Now, Scientists Think They Know Why Most Ankylosaurs Were Fossilized Belly Up.

Friday, February 23, 2018

Researchers have worked out why ankylosaur fossils are usually discovered upside-down. DEAN MOUHTAROPOULOS/GETTY IMAGES

Ankylosaurs are odd-looking, even by dinosaur standards: They’re squat and fat, with armored backs and, usually, tail clubs. But for many scientists, there’s another reason these creatures stand out—most are fossilized upside-down. The reason for this strange orientation was a mystery for decades, but thanks to an unusual collaboration between paleontologists and armadillo experts, we may finally have an answer—and it all comes down to bloated, floating dinosaur carcasses.

Since the 1930s, paleontologists have suspected something funny about ankylosaurs’ physiology or behavior led to their belly-up preservation. But although several theories have been put forward, none has been proved. So Jordan Mallon, a dinosaur paleontologist at the Canadian Museum of Nature in Ottawa, decided to test each of these theories and try to solve the mystery.

First, Mallon’s team wanted to make sure that the common wisdom on ankylosaur orientation wasn’t just an old wives’ tale. After examining 36 ankylosaurs from the province of Alberta in Canada, along with photos and field notes of the excavations, they found that 26 were discovered upside-down—more than would be expected by chance.
The team then turned its attention to the four theories. One, that ankylosaurs simply fell down hills and ended up on their backs, was easy to discount: “If ankylosaurs were universally clumsy, then you wouldn’t expect them to stick around for 100 million years,” Mallon says. Likewise, the researchers found no support for the theory that predators flipped ankylosaurs over to access their delicious underbellies. Teeth marks were only present on one of the specimens they examined.

The “armadillo roadkill model” proved trickier. Because armadillos found on the side of the road supposedly swell up with gases as they decompose, tipping them onto their backs, the same could be true of ankylosaurs. Mallon enlisted the help of armadillo experts Colleen McDonough and Jim Loughry at Valdosta State University in Georgia who spent 3 months surveying armadillo carcasses by the side of the road. The husband-and-wife team would set off at sunrise, McDonough says, before roadkill had become “pancaked” or had been pecked to pieces by vultures. With help from family and friends who sent tip-offs about the location of fresh carcasses (“we call them our network,” McDonough says), the duo recorded the orientation of 174 armadillos—and found no indication that they regularly ended up on their backs.
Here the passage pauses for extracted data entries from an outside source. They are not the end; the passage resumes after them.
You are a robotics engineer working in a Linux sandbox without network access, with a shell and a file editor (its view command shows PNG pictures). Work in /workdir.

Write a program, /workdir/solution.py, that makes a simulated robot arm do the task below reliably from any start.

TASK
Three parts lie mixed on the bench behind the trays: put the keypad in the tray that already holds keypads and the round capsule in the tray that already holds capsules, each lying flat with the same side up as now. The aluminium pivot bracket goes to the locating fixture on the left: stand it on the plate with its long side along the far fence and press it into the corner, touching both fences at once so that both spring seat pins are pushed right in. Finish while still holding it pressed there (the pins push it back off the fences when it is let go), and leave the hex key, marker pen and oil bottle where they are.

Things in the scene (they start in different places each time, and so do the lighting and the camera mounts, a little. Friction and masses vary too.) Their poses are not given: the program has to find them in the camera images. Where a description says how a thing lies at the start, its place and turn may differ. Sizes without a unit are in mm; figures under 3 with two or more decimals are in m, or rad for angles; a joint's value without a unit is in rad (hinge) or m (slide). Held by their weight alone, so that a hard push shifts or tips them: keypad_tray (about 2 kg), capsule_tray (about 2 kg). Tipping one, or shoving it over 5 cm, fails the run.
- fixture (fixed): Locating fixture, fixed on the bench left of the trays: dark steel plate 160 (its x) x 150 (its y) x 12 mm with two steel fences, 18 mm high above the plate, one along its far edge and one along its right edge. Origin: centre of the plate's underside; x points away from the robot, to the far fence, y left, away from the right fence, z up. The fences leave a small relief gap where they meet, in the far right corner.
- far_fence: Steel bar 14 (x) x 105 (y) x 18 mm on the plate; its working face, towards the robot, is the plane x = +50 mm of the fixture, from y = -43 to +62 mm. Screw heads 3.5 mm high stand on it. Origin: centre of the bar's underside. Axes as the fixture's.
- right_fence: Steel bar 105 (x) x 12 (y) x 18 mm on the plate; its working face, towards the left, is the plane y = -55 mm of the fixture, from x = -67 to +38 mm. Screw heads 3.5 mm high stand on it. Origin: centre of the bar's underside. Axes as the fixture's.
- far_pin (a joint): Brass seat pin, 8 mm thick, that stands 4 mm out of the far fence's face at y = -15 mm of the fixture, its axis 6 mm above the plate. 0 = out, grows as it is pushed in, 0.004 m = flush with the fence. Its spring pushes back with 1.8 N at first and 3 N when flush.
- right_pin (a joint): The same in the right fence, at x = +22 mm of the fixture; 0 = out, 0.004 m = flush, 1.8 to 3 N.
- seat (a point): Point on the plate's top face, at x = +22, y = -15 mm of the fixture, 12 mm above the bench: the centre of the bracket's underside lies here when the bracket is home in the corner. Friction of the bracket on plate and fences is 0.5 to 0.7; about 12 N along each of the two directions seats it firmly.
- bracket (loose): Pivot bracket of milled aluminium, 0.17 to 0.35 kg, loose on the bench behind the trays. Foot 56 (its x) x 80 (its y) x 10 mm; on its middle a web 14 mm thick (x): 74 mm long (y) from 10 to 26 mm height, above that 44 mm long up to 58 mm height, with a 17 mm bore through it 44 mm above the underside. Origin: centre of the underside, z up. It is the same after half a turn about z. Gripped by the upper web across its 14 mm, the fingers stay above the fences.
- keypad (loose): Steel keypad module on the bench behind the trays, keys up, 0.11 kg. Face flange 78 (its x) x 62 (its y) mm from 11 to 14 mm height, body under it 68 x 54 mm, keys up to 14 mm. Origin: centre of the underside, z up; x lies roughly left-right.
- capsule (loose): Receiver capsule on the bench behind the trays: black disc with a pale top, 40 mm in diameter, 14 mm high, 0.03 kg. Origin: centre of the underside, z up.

On the roads, dead armadillos could be moved into their final resting places by scavengers or vehicles, so the scientists also decided to bring some fresh carcasses home, leaving them in their garden to see what would happen as they decomposed. In the paper, the pair thanks their understanding neighbors. “There was a prevalent stench coming from the corner of our yard where we meet three other yards—and no one said a word,” McDonough says. But none of the armadillos placed on their stomachs rolled over, again suggesting that this model didn’t hold up to scrutiny.

Finally, the researchers examined the “bloat-and-float” model, which proposes that the bodies of ankylosaurs got washed into rivers or the sea, where they bloated and became unstable, flipping upside-down and eventually sinking or being deposited in the river bank. Mallon’s co-author Donald Henderson at the Royal Tyrrell Museum in Drumheller, Canada, created 3D digital models representing the two families of ankylosaur, the ankylosaurids and the nodosaurids. The team fleshed these out with estimations of the dinosaurs’ physical characteristics like lung capacity and bone density. They also created bloated versions of the same dinosaurs, inflating the animals’ stomachs like balloons. They then placed the models in virtual water, and looked at how easily they tipped over.

The nodosaurid model was very unstable: Tipping it merely 1° caused it to turn upside-down, whether it was bloated or not. The ankylosaurid was more resistant, requiring a much larger tilt before it would flip over. Still, says Mallon, a big wave or a predator could easily be enough to force the dinosaur onto its back, especially after bloating. That meant the bloat-and-float model was the only theory that held any water, the team reports this month in the journal Palaeogeography, Palaeoclimatology, Palaeoecology.

Victoria Arbour, a vertebrate paleontologist at the Royal Ontario Museum and the University of Toronto in Canada who was not involved in the research, says that the study “reasonably seals the deal” on the long-standing mystery. She adds that she admires the scientists’ approach to the research. “I always really like it in paleontology when we can use totally independent lines of evidence like that to tell a bigger story,” she says. Mallon agrees: “It’s pretty rare that the scientific method plays out so cleanly in practice, but I think this is a nice case where it does.”